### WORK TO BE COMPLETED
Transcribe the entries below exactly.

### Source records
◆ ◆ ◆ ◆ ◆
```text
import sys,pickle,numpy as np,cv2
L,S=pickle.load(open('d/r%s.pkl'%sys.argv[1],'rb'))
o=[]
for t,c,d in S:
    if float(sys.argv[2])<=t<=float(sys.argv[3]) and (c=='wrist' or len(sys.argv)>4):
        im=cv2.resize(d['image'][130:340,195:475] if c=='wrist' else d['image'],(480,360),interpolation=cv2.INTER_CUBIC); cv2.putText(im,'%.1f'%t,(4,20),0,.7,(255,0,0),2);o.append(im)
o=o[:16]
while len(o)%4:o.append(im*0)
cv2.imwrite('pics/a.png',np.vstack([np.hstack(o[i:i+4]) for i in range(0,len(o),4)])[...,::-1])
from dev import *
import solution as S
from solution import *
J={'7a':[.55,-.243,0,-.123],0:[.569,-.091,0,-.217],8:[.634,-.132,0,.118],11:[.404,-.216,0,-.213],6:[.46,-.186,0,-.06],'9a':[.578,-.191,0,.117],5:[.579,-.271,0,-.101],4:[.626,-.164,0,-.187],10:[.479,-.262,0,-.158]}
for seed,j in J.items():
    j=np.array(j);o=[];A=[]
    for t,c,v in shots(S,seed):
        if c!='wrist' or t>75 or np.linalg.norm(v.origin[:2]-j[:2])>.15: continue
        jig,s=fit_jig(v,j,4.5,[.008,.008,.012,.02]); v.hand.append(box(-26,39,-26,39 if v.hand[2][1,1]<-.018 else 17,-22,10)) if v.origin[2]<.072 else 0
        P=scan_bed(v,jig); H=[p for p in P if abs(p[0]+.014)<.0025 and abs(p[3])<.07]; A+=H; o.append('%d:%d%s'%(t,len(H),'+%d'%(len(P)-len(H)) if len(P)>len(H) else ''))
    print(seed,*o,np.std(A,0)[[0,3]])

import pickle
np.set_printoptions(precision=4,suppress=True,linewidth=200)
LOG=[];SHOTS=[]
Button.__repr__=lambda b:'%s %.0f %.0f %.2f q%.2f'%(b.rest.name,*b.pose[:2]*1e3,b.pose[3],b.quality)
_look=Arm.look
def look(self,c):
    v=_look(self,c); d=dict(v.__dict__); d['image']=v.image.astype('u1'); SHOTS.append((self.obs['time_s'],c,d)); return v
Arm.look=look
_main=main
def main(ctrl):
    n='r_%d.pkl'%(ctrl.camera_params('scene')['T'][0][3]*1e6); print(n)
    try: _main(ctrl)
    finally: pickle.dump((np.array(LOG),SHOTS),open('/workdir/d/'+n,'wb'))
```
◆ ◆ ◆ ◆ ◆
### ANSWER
```text
import sys,pickle,numpy as np,cv2
L,S=pickle.load(open('d/r%s.pkl'%sys.argv[1],'rb'))
o=[]
for t,c,d in S:
    if float(sys.argv[2])<=t<=float(sys.argv[3]) and (c=='wrist' or len(sys.argv)>4):
        im=cv2.resize(d['image'][130:340,195:475] if c=='wrist' else d['image'],(480,360),interpolation=cv2.INTER_CUBIC); cv2.putText(im,'%.1f'%t,(4,20),0,.7,(255,0,0),2);o.append(im)
o=o[:16]
while len(o)%4:o.append(im*0)
cv2.imwrite('pics/a.png',np.vstack([np.hstack(o[i:i+4]) for i in range(0,len(o),4)])[...,::-1])
from dev import *
import solution as S
from solution import *
J={'7a':[.55,-.243,0,-.123],0:[.569,-.091,0,-.217],8:[.634,-.132,0,.118],11:[.404,-.216,0,-.213],6:[.46,-.186,0,-.06],'9a':[.578,-.191,0,.117],5:[.579,-.271,0,-.101],4:[.626,-.164,0,-.187],10:[.479,-.262,0,-.158]}
for seed,j in J.items():
    j=np.array(j);o=[];A=[]
    for t,c,v in shots(S,seed):
        if c!='wrist' or t>75 or np.linalg.norm(v.origin[:2]-j[:2])>.15: continue
        jig,s=fit_jig(v,j,4.5,[.008,.008,.012,.02]); v.hand.append(box(-26,39,-26,39 if v.hand[2][1,1]<-.018 else 17,-22,10)) if v.origin[2]<.072 else 0
        P=scan_bed(v,jig); H=[p for p in P if abs(p[0]+.014)<.0025 and abs(p[3])<.07]; A+=H; o.append('%d:%d%s'%(t,len(H),'+%d'%(len(P)-len(H)) if len(P)>len(H) else ''))
    print(seed,*o,np.std(A,0)[[0,3]])

import pickle
np.set_printoptions(precision=4,suppress=True,linewidth=200)
LOG=[];SHOTS=[]
Button.__repr__=lambda b:'%s %.0f %.0f %.2f q%.2f'%(b.rest.name,*b.pose[:2]*1e3,b.pose[3],b.quality)
_look=Arm.look
def look(self,c):
    v=_look(self,c); d=dict(v.__dict__); d['image']=v.image.astype('u1'); SHOTS.append((self.obs['time_s'],c,d)); return v
Arm.look=look
_main=main
def main(ctrl):
    n='r_%d.pkl'%(ctrl.camera_params('scene')['T'][0][3]*1e6); print(n)
    try: _main(ctrl)
    finally: pickle.dump((np.array(LOG),SHOTS),open('/workdir/d/'+n,'wb'))
```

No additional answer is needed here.